Uraloğlu, ülkede sivil havacılığı geliştirirken 2053 net sıfır emisyon hedefinin de sürekli dikkate alındığını söyledi.
Türkiye'nin, Avrupa-Asya-Orta Doğu bölgesindeki köprü konumuyla yalnızca kendi hava yolları için değil uluslararası transit uçuşlar ve küresel havacılık ağı açısından stratejik merkez olduğuna dikkati çeken Uraloğlu, "Ülkemiz, 2024'te yaklaşık 231 milyon yolcuya hizmet vererek Avrupa'da 3'üncü, dünyada 7'nci sırada yer aldı. Bu yıl İstanbul Havalimanı'nda hayata geçirdiğimiz üçlü bağımsız pist uygulamasıyla Avrupa'da ilk, dünyada ABD'den sonra bu uygulamayı yapan ikinci ülke olduk. Üçlü bağımsız pist uygulaması ile 3 uçak aynı anda iniş-kalkış yapabiliyor." diye konuştu.
Uraloğlu, gelişmekte olan sivil havacılık sektöründe lisanslı pilot sayısının artmasının kalifiye personel ihtiyacını da giderdiğini ifade etti.

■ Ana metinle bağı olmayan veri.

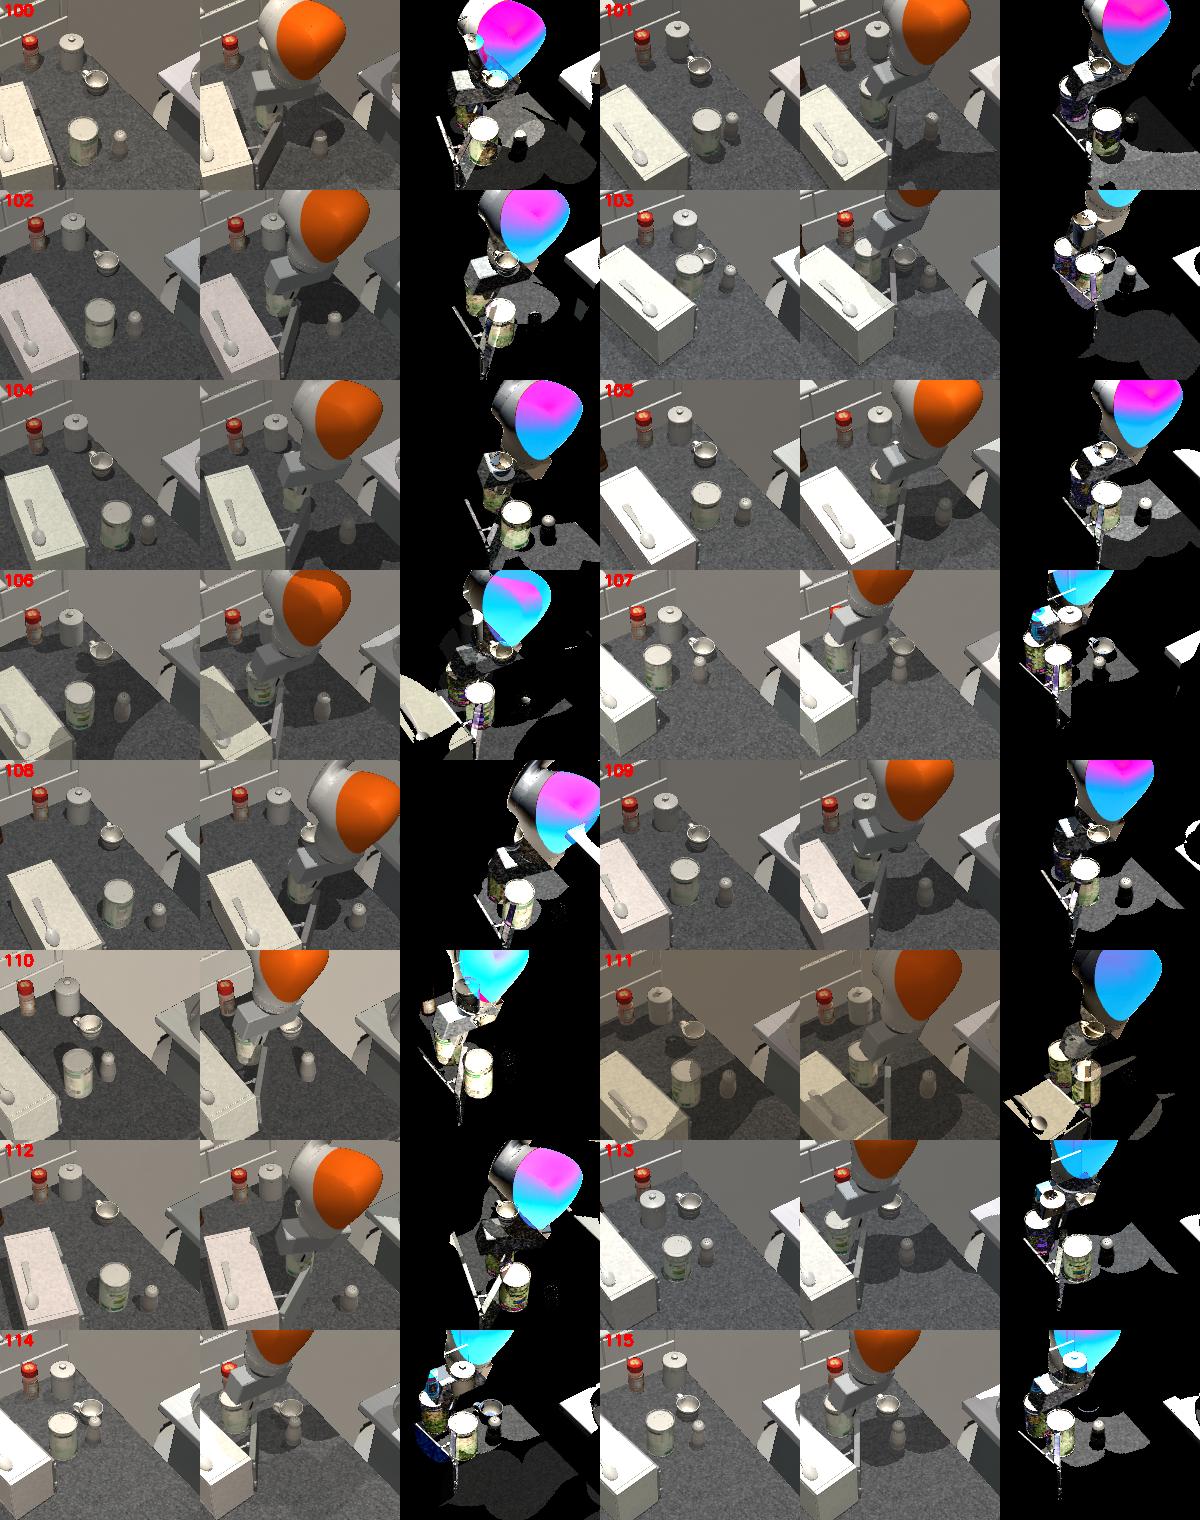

Bu alanda çalışmalar yaparak ülkedeki pilot sayısını yükseltmeyi hedeflediklerini belirten Uraloğlu, şunları kaydetti:
"Bu yıl sonunda lisanslı pilot sayısını 16 bin 30'a, gelecek yıl ise 17 bin 102'ye yükseltmeyi hedefliyoruz. Lisanslı balon pilotu sayısını da yükseltmek hedeflerimiz arasında. 2026 sonu itibarıyla lisanslı balon pilotu sayısını 723'e çıkarmayı öngörüyoruz. Sivil havacılığın geliştirilmesi kapsamında havaalanları, hava araçları, bakım kuruluşları ve ruhsatlara yönelik denetimleri artıracağız. Bu yıl sonuna kadar 1856 denetim gerçekleştireceğiz, 2026'da ise bu sayıyı 2 bin 399'a çıkaracağız. Attığımız adımlar, sektörde hem kapasiteyi hem de hizmet kalitesini artıracak."